Role of mouse frontal cortex in behavioural variability

Year of award: 2023

Grantholders

  • Dr Celian Bimbard

    University College London, United Kingdom

Project summary

To external observers, animal behaviour has a puzzling yet ubiquitous property: its variability. Because animals adjust their decisions not only based on external inputs, but also on their internal state, similar situations can lead to different behavioural outcomes. How does such behavioural variability arise in the brain? In mice, correlative evidence points to a key role of frontal cortex, although its computations, networks, and causal mechanisms are unknown. Current challenges are that internal states are complex and hidden to experimentalists, and reliably observing large populations of neurons across states and brain regions is difficult.
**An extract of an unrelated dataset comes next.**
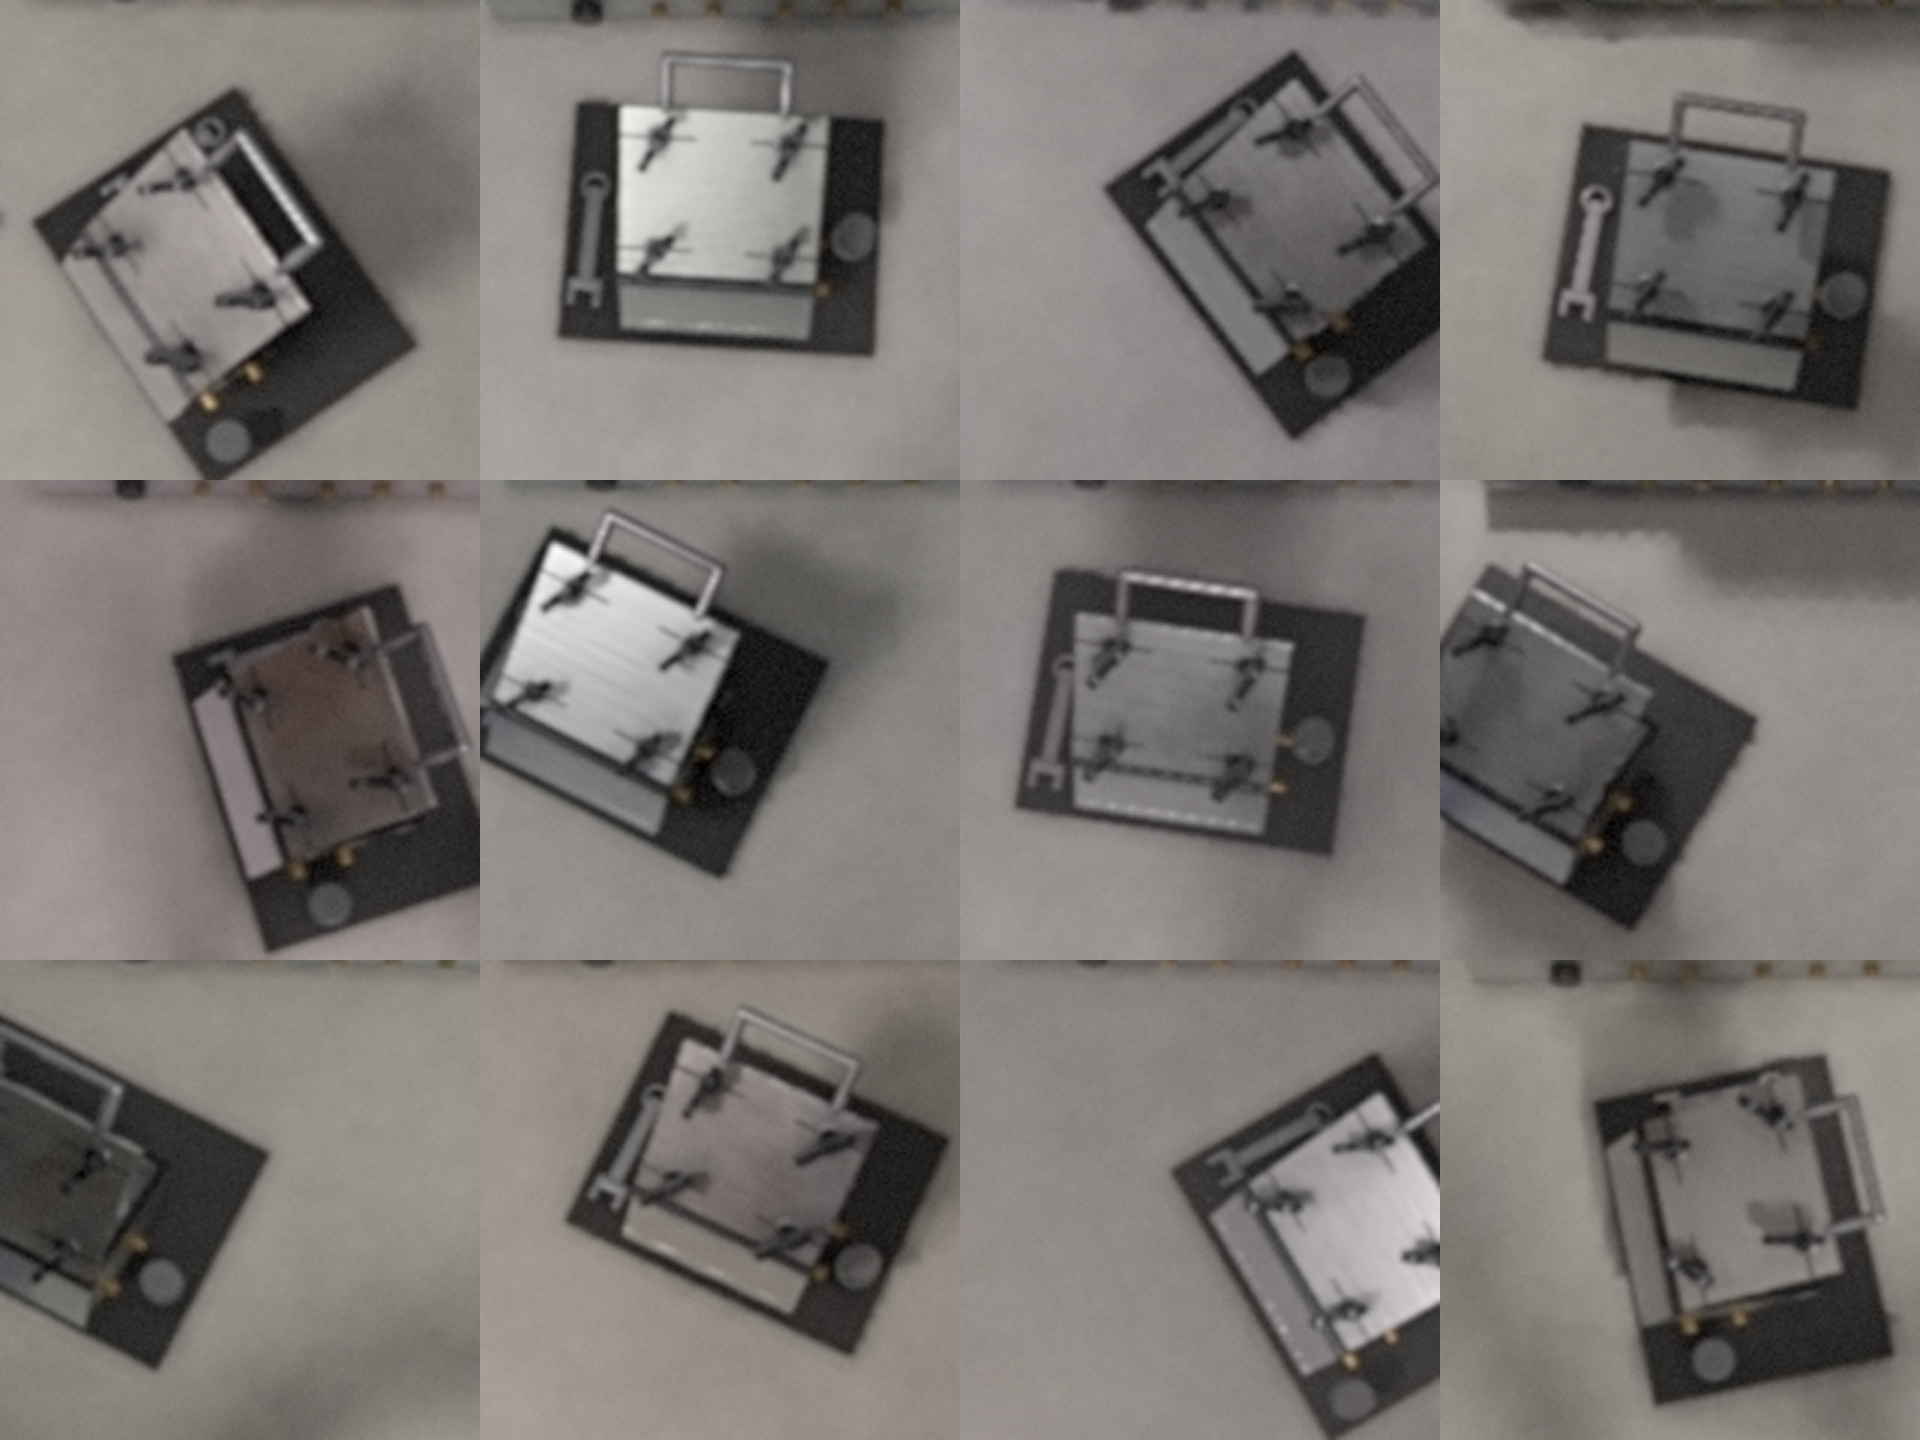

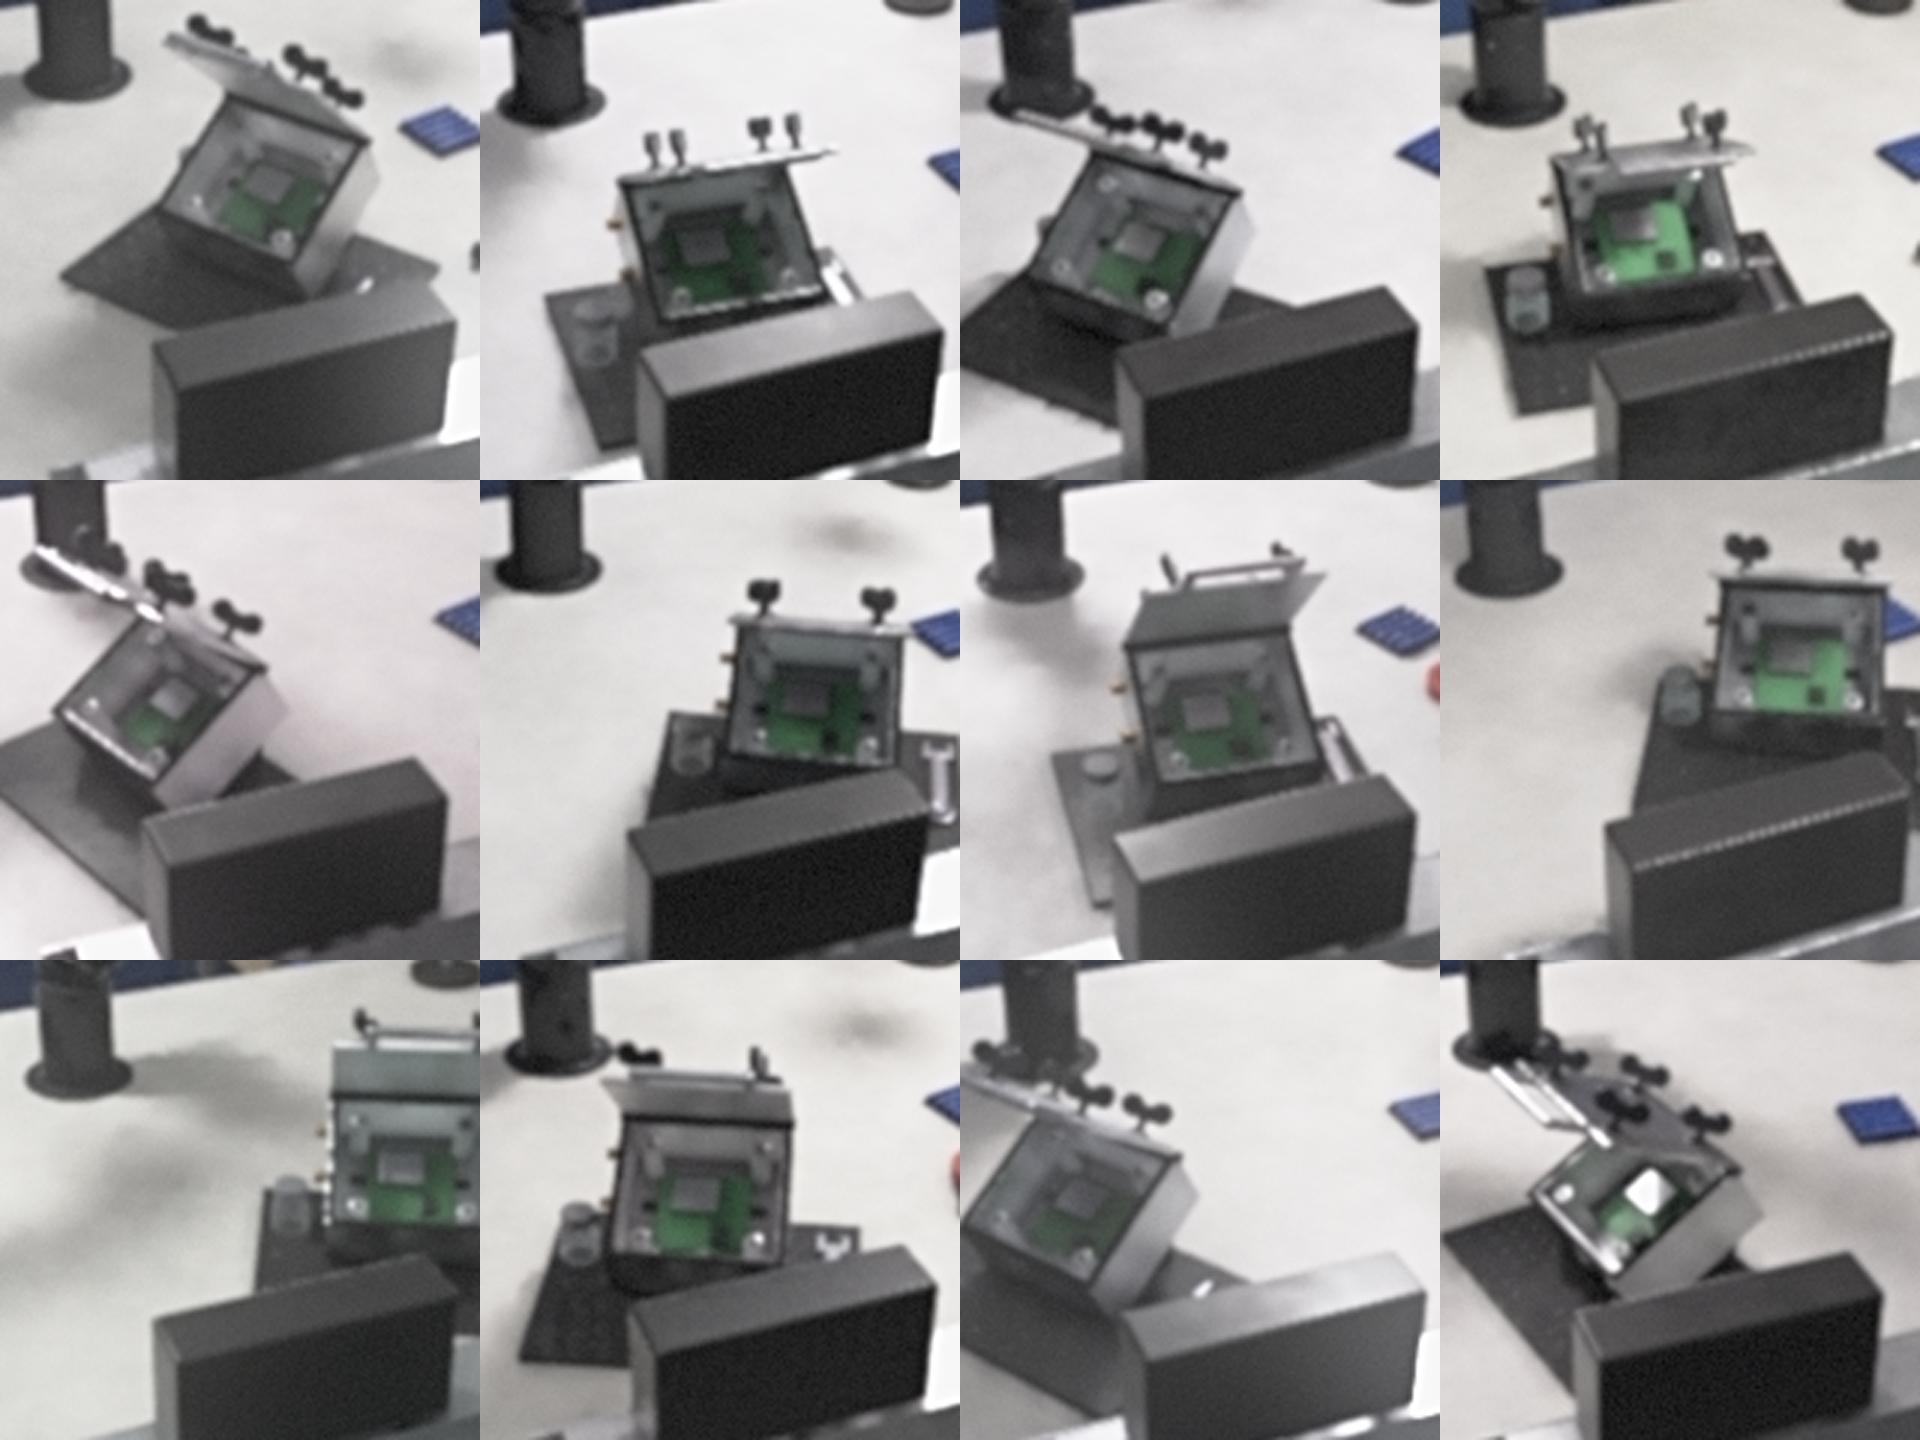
To solve these issues, I propose to combine behaviour, large-scale chronic recordings, and optogenetics to test the hypothesis that frontal cortex underlies behavioural variability. First, using high-throughput Neuropixels recordings, I will uncover the computations frontal cortex deploys to integrate external and internal signals and drive behaviour. Second, using functional ultrasound imaging and multi-area Neuropixels recordings, I will characterize how variability-related information flows in the networks supporting frontal cortex. Finally, using optogenetics, I will causally test the role of frontal cortex in driving behavioural variability. The results will provide fundamental advances in our understanding of the neural basis of behavioural variability, opening new avenues for future research.